Sinovac Biotech Ltd may further optimize its vaccines in late-stage clinical trials and release efficacy data along with results obtained from Indonesia and Turkey in 15 days to meet the increasing international demand for its vaccines, Chinese experts said on Thursday, after Brazil postponed the release of detailed data on the effectiveness of the vaccines co-developed by the Sao Paulo-based Butantan Institute.
"The phase III study showed that the vaccine is effective. We have reached the threshold of efficacy [50 percent] that allows the process of requesting emergency use, whether in Brazil or in China," Dimas Covas, director of the Butantan Institute, Covas said during a news conference on Wednesday.
Media reports said that Sinovac Biotech Ltd is likely to release data on late-stage trials along with results obtained from Indonesia and Turkey in January as the company needs another 15 days to analyze the data.
Tao Lina, a Shanghai-based expert on vaccines and previous employee of the Shanghai disease prevention and control department, believes the postponement in Brazil may hint that its efficacy rate against the virus is not as high as people expected.
Tao said the vaccines will show no more than 70 percent efficacy. If the protection rate had reached 90 percent, there is no reason why Sinovac should not release such good news immediately.
It is within expectations that inactivated COVID-19 vaccines have a lower protection rate than mRNA vaccines, but their safety and adaptability to cold-chain transportation are obviously better than mRNA vaccines, Tao said.
Media reports indicate that mRNA vaccines have the highest protection rate of 95 percent among all the vaccines to have entered phase III clinical trials, according to data released by pharmaceutical companies.
A Beijing-based immunologist told the Global Times on condition of anonymity on Thursday that it is likely that data on the trial results may still need to be refined as there are many indicators for phase III trials that need to be double checked.
The expert believes that another 15 days will be enough to verify and analyze the data, even though Sinovac has not released any details so it is not known how much work is involved.
It is reasonable to consolidate results from other trials of the vaccine, he said, noting that it makes sense that Sinovac would adjust their overall plan to take different circumstances into account, as the vaccine will be used all over the world.
One possible reason for analyzing the data along with results from trials in other countries is that the company might want a larger sample size to improve and refine the results. It is possible that some of the indicators in the Brazil trials may not have met the intended study target. Therefore, it might adjust the design to solve these technical issues, said the expert.

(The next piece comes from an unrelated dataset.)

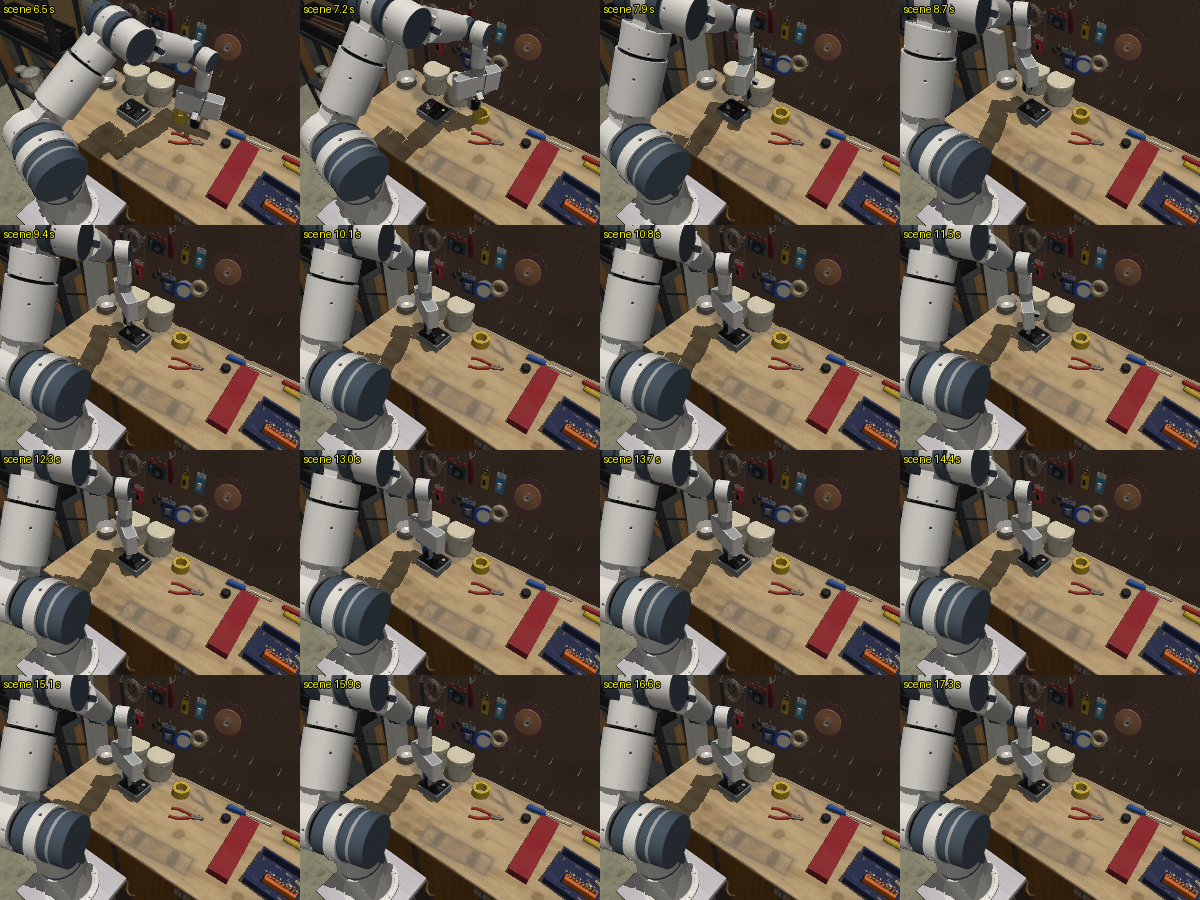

He noted that another possible concern for Sinovac is that the current result might not be able to show its own advantage compared with that of other vaccines, in terms efficiency rate, adverse reactions or other indicators. So it might need further optimization.
China's slowdowns in phase III data disclosure are impacted by all of its most critical phase III clinical trials having to be conducted overseas, and the process has been fraught with difficulties and twists and turns, industry insiders told the Global Times.
"The progress of overseas clinical trials is completely controlled by the team in the host country, and communication at each step requires switching between at least three languages, which creates barriers to efficient communication," a source close to Sinovac told the Global Times.
While US pharma giants have demonstrated more extensive resource organization and coordination capacity in its late-stage trials, some Chinese vaccine manufacturers have exposed the shortcomings of their experiences in international cooperation, which partly dragged down the speed, said a health official at a press conference on Monday.
Up until R&D of the COVID-19 vaccines, the vast majority of Chinese vaccine manufacturers focused on the needs of the domestic market.
Sinovac's data from its Brazil trials has attracted worldwide attention. Observers said the release of the data will help increase public recognition of the safety and effectiveness of China's vaccines and increase overseas willingness to approve Chinese vaccines.
It is expected that Brazil, Indonesia, Singapore and Turkey will use the Sinovac vaccines in their national vaccination programs, media reports said. The Global Times learned that some 28,300 volunteers were enrolled in phase III trials in Brazil, Indonesia, Turkey and Chile.
Another Chinese-developed inactivated COVID-19 vaccine developed by Sinopharm has shown 86 percent efficacy against the virus, based on the interim analysis of phase III clinical trials in the United Arab Emirates.
China's national COVID-19 vaccines administration guidelines issued on August 14 require a vaccine protection rate of at least 70 percent and no lower than 50 percent if they request official registration, the same as the standard as the US Food and Drug Administration.